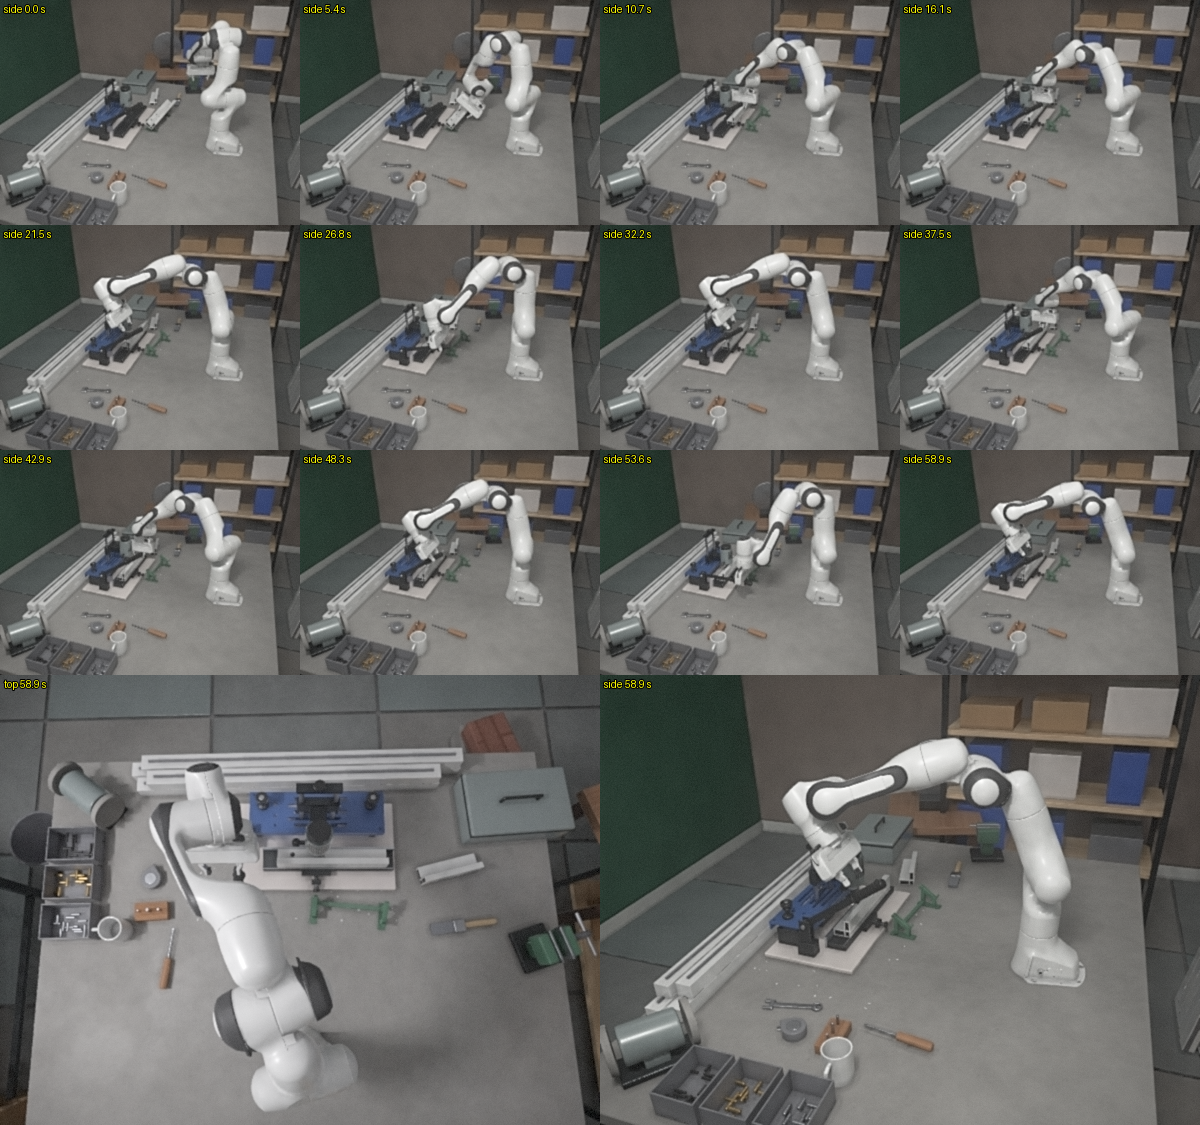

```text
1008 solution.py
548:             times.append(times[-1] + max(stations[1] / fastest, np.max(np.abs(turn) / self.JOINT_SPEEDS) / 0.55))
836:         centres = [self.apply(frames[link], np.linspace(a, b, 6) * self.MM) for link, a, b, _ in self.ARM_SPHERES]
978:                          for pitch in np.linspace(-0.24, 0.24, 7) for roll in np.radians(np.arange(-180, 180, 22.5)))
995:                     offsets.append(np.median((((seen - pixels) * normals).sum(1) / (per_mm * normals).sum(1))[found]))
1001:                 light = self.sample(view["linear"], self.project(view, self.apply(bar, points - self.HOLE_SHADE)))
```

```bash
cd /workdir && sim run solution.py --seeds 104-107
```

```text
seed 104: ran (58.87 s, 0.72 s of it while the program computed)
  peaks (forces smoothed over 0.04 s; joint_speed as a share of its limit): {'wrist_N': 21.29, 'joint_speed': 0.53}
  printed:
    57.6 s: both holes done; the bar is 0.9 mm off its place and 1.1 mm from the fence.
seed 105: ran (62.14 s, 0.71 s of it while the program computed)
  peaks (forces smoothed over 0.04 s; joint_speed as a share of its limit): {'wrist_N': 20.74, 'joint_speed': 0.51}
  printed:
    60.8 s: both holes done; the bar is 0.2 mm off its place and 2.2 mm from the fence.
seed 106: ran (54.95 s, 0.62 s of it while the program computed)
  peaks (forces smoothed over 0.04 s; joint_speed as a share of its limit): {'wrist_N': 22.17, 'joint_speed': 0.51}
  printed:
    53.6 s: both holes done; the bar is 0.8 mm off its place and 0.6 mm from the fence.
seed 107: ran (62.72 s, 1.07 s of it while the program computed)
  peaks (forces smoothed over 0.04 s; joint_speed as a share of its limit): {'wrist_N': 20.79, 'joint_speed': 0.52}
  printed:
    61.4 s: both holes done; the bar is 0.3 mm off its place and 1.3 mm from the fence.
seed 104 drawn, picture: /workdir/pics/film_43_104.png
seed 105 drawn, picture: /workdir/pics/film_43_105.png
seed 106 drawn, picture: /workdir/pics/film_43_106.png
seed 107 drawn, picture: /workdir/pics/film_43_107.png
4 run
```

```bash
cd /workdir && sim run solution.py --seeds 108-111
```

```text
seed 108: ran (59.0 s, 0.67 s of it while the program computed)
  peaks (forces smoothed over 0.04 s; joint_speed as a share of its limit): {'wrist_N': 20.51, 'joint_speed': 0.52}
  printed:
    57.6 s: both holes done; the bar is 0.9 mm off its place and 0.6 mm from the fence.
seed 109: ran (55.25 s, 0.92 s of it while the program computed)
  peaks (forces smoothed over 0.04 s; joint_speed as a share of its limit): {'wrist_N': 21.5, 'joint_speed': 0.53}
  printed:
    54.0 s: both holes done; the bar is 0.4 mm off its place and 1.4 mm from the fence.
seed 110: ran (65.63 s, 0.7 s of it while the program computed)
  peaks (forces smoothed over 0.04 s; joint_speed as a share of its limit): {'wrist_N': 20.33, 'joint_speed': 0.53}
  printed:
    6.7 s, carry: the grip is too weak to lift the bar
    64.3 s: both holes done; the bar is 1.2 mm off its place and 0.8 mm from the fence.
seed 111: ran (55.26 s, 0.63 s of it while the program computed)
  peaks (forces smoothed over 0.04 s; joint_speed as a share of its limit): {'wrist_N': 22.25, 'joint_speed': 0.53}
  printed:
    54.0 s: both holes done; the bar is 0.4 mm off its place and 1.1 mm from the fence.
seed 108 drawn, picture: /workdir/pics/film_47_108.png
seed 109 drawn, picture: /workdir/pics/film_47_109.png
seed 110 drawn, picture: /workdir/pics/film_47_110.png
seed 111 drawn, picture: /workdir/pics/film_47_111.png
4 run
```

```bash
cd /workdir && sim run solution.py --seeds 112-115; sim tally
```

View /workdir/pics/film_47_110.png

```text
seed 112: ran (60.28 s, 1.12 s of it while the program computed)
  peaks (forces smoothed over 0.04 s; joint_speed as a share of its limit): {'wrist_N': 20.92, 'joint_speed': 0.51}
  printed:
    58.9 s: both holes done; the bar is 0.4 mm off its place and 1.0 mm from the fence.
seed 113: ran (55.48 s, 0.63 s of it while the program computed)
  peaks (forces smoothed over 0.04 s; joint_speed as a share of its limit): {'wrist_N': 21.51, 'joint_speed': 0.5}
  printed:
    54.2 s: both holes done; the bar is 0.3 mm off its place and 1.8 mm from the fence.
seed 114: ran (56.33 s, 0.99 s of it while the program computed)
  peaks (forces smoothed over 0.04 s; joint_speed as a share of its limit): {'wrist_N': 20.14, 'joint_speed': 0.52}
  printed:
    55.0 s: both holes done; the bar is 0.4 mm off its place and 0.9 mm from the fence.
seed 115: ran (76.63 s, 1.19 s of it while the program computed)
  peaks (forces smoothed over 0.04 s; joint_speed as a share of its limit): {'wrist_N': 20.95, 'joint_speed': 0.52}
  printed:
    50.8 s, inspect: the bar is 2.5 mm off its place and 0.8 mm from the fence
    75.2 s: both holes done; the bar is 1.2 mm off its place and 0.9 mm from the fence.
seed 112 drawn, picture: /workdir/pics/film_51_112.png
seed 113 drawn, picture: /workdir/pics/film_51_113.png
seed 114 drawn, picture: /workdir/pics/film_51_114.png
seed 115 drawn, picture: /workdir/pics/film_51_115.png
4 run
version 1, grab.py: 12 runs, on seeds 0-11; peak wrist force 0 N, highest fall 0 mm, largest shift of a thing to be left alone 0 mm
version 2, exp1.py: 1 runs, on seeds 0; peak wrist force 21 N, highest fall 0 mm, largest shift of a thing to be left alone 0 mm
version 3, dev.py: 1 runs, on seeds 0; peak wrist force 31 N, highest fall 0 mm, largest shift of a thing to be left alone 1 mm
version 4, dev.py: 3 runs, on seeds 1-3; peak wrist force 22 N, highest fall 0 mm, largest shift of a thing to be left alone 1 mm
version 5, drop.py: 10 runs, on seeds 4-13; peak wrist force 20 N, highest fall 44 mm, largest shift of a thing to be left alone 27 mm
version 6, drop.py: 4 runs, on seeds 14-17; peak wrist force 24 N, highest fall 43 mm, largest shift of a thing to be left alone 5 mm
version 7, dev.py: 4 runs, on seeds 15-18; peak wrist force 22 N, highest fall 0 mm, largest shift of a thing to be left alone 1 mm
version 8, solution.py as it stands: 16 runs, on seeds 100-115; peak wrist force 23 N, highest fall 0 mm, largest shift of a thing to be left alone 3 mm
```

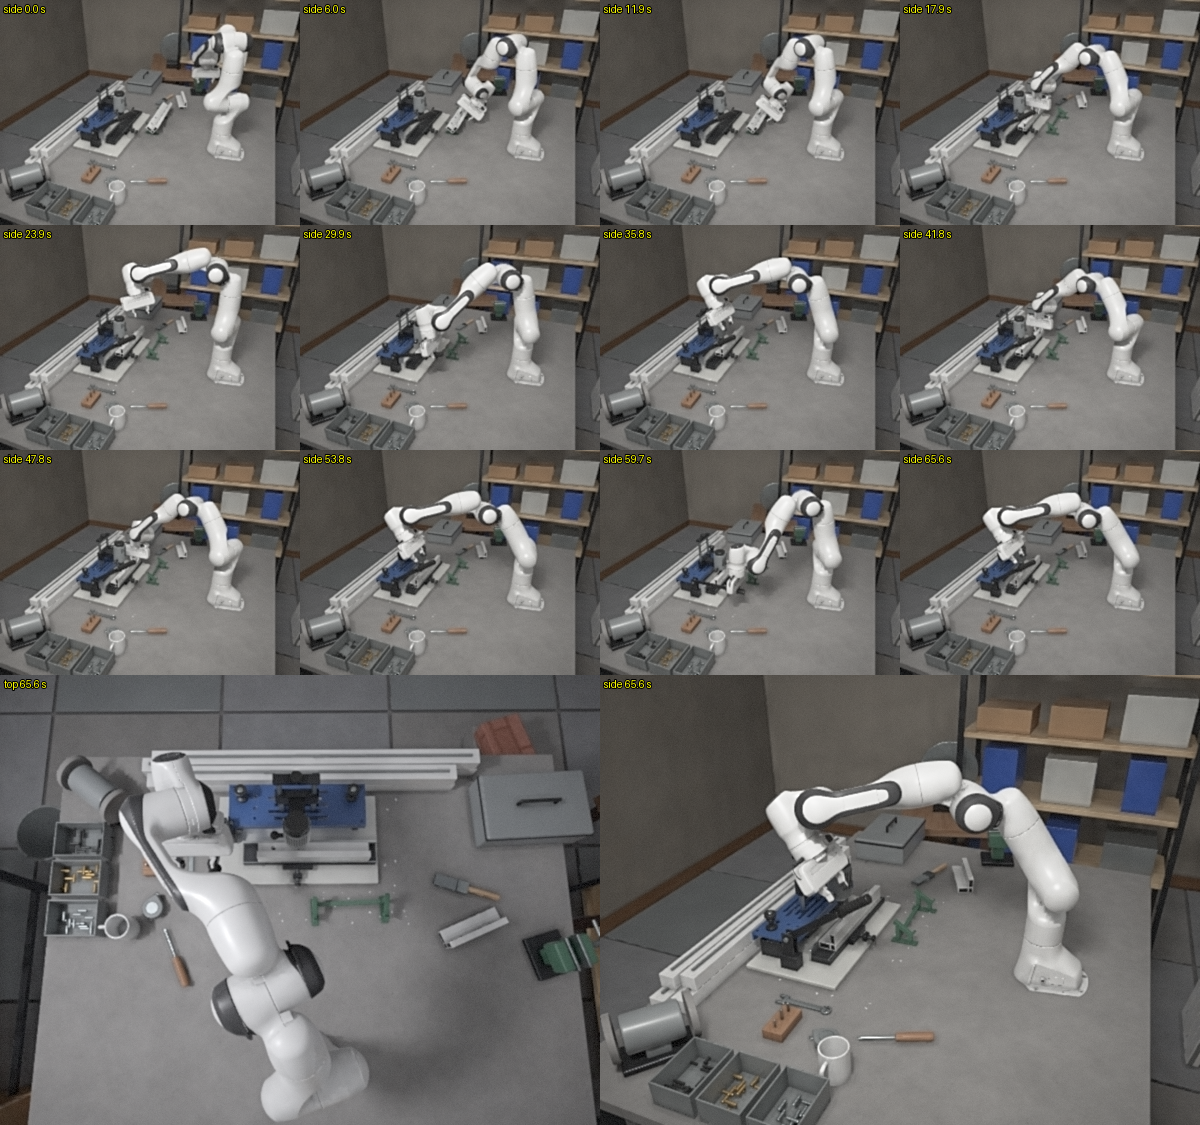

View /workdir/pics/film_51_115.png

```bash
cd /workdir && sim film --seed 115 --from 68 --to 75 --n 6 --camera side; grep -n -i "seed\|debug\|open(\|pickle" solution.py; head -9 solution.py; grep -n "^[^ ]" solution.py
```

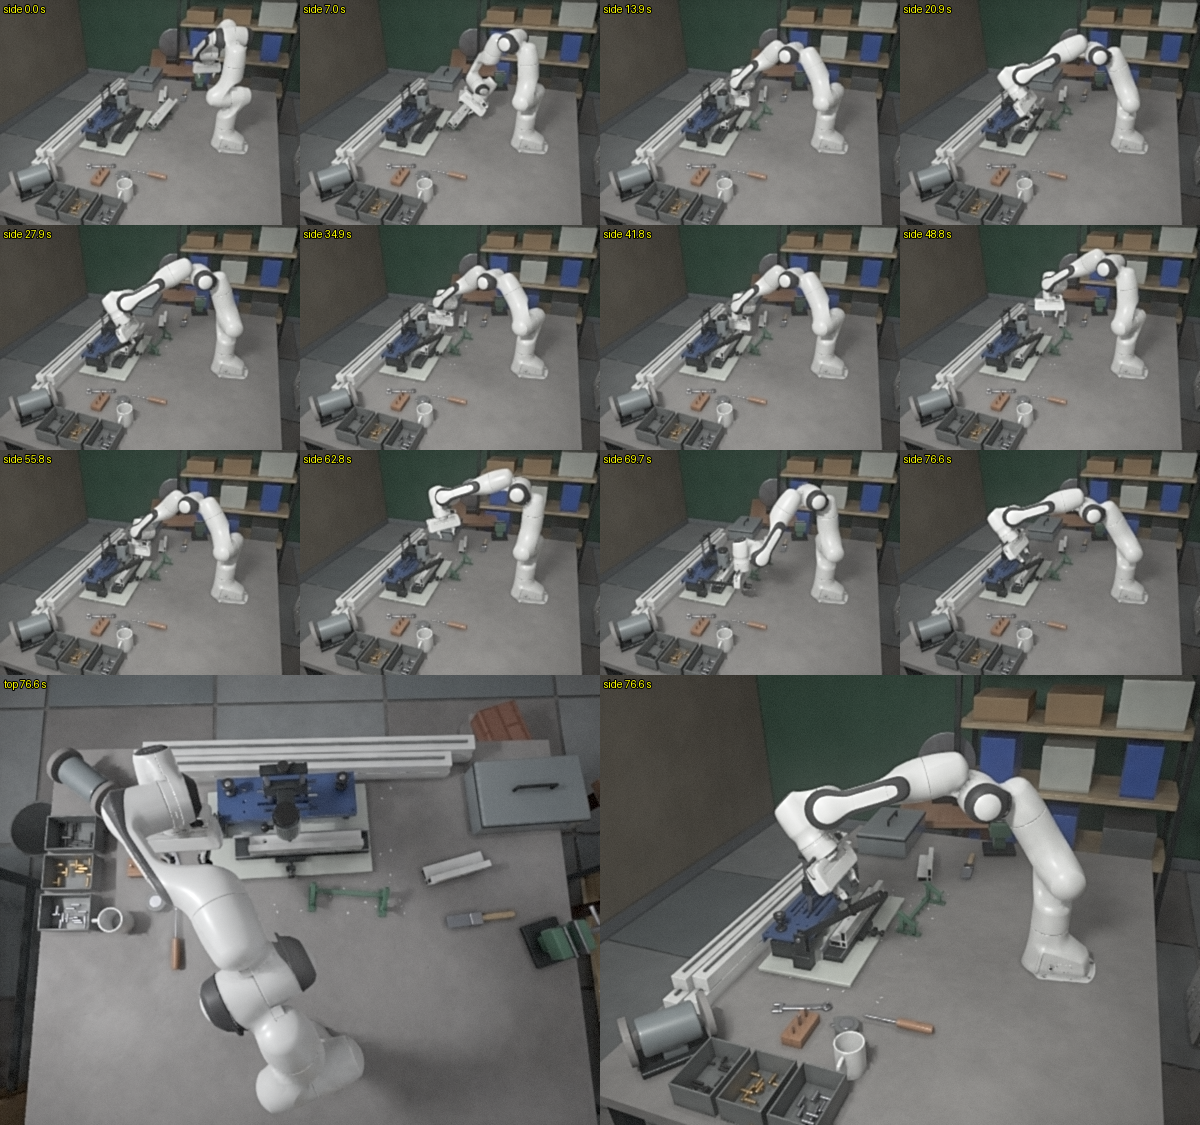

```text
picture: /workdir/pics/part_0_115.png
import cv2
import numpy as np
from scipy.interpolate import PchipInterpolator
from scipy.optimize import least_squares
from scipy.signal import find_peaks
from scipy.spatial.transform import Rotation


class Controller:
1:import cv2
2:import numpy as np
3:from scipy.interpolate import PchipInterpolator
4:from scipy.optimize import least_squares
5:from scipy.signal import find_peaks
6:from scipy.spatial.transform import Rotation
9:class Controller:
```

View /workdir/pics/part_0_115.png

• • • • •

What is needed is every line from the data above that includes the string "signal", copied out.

from scipy.signal import find_peaks
5:from scipy.signal import find_peaks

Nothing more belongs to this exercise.